Bu sözlerin sahibi Gagarina aynı zamanda, uzaya ilk çıkan Sovyet kozmonot Yuri
Gagarin'in kızı.
Rus tarihçi, gazeteci-yazar Mihail Pılyayev de, kaleme aldığı 'Eski Moskova'
adlı kitabında Rusya Çariçesi 2. Katerina ve Osmanlı Sultanı 1. Abdülhamid
arasındaki dostluk ilişkilerini anlatıyor. Yazara göre, 1774 yılında Rusya ve
Osmanlı İmparatorluğu arasında Küçük Kaynarca Antlaşması’nı imzalamasının
ardından dönemin Türk elçisi Abdülkerim Efendi Moskova’da üst düzeyde
ağırlandı. 2. Katerina Sultan 1. Abdülhamid’in altın, pırlantalardan oluşan
çeşitli hediyelerinden çok memnun kaldı. Çariçe yabancılara yazdığı mektubunda
Sultan’la olan samimi ilişkilerini için, “Birçokları kardeş gibi sevdiğim
Abdülhamid ile olan dostluğumuzu kıskanıyor” dedi.

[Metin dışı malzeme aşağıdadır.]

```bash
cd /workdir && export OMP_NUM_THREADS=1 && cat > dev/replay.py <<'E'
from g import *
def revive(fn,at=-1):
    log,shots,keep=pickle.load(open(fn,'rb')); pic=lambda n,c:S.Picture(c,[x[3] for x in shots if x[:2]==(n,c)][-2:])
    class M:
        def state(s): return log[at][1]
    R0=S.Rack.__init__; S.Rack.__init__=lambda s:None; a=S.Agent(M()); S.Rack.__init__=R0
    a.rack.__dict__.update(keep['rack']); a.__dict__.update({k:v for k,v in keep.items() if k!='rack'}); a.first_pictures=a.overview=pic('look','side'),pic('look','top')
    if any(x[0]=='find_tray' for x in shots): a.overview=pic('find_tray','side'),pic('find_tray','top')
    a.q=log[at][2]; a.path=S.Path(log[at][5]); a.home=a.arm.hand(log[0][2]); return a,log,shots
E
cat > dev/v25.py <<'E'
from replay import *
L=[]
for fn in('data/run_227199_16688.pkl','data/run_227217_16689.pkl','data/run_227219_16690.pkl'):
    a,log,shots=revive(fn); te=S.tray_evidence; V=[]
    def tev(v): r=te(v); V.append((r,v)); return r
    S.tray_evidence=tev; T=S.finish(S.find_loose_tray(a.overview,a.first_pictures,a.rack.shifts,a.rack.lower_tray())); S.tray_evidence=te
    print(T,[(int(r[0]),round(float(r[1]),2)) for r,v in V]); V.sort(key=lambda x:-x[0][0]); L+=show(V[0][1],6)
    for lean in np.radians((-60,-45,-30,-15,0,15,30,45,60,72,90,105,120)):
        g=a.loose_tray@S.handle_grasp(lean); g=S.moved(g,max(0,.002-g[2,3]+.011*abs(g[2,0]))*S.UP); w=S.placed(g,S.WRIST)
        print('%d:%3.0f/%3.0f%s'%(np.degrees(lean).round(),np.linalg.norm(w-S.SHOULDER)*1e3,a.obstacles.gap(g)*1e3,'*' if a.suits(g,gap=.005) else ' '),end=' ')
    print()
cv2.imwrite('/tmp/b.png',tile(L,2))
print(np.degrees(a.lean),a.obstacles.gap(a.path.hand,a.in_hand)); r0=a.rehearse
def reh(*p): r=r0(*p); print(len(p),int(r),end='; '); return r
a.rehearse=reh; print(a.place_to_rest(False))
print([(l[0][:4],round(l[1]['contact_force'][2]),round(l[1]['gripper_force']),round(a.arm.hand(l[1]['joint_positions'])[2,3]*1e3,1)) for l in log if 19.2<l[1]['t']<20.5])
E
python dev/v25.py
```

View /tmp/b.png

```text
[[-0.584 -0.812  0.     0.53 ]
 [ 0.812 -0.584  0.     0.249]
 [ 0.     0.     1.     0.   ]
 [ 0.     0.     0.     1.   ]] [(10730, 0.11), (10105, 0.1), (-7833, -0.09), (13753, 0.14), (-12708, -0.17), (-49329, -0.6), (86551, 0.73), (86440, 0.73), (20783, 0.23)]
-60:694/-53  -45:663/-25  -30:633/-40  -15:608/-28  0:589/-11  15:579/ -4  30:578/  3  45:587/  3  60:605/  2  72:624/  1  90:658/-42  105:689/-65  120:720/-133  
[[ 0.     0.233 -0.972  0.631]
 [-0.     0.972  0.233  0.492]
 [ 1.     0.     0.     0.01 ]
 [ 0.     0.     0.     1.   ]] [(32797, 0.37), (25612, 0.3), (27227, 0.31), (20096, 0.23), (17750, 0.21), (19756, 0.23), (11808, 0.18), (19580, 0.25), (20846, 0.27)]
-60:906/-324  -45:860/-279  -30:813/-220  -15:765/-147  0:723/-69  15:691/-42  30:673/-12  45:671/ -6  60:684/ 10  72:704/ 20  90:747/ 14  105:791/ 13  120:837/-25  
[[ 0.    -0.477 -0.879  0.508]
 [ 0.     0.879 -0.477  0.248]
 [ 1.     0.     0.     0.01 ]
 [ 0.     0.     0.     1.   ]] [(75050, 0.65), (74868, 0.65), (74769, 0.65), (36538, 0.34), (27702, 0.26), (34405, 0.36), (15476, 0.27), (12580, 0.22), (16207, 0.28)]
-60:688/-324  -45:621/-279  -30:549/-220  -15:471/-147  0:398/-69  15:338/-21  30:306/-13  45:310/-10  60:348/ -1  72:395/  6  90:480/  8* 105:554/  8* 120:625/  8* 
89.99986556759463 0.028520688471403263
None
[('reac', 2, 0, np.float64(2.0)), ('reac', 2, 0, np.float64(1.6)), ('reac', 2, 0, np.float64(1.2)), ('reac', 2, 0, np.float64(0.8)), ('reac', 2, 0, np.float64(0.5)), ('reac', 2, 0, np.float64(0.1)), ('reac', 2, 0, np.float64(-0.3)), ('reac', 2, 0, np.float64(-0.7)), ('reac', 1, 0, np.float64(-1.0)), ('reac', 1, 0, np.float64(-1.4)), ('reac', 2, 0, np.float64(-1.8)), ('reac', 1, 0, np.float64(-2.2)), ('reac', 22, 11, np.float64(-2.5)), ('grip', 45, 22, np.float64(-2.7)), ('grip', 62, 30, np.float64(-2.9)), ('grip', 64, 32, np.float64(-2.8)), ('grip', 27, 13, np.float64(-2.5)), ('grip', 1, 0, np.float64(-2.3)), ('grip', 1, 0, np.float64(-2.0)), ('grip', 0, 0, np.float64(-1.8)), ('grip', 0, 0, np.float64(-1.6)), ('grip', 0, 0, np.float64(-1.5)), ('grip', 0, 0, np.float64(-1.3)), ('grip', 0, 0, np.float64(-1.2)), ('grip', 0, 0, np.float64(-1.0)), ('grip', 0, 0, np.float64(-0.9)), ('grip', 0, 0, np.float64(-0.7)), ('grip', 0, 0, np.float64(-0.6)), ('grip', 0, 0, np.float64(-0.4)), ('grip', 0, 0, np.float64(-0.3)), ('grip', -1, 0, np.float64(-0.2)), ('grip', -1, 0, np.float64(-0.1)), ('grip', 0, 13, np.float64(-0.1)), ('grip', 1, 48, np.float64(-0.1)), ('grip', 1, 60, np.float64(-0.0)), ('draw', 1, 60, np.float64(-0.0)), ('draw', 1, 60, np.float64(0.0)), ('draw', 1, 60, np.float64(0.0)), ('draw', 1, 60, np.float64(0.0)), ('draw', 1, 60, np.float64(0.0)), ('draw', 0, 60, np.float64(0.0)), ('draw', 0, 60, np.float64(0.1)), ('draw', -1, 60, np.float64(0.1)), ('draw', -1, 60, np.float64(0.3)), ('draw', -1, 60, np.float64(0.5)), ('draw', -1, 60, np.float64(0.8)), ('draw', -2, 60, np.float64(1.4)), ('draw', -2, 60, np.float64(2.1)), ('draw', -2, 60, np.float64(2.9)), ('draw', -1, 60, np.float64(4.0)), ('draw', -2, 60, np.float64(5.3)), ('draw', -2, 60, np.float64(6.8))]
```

Osmanlı İmparatorluğu ile Rusya Çarlığı'nın 1798-1800 yılları arasında askeri
işbirliği yapması da ortak tarihin önemli olaylarından biri. Fransa İmparatoru
Napolyon Bonapart 1789 yılında Mısır'ı işgal etti ve o dönem İyonya
Denizi'ndeki yedi büyük adanın statüsü böylece değişti. Adalar Fransa'nın
kontrolüne geçince Ruslar ve Türkler bu durumda endişe duymaya başladı.
Adaların Fransa'dan geri alınması için 1798 yılında Rusya ve Osmanlı ittifak
yapma kararı aldı ve buradaki en önemli kale olan Korfu'nun Fransız
askerlerinden geri alınması için ortak bir plan hazırladı. Nihayet 18-19
Şubat'ta Türk-Rus filosu operasyona başladı. Operasyon sonucunda dördü general
2 bin 931 Fransız askeri esir alındı. Çatışmada 130 Rus, 168 Türk ve Arnavut
askeri hayatını kaybetti. Böylece Rus İmparatorluğu'ndan Amiral Fyodor Uşakov
ve Osmanlı Devleti'nden Kadir Bey'in yönetimindeki müttefik donanmanın
Adriyatik Denizi'ne ve kıyılarındaki kalelere yönelik operasyonları sonucunda
başta Korfu Kalesi olmak üzere bölge Fransa işgalinden kurtarıldı.
1831 yılında Osmanlı İmparatorluğu'nu zor duruma düşüren Kavalalı Mehmet Ali
Paşa isyanı sırasında Rusya'nın Osmanlı'yı kurtarması da ikili ilişkilerin
ilginç olaylarından biri. Mehmet Ali Paşa İstanbul'u işgal etmeye
hazırlanırken, Padişah II. Mahmud, Büyük Britanya ve Fransa'dan yardım istedi.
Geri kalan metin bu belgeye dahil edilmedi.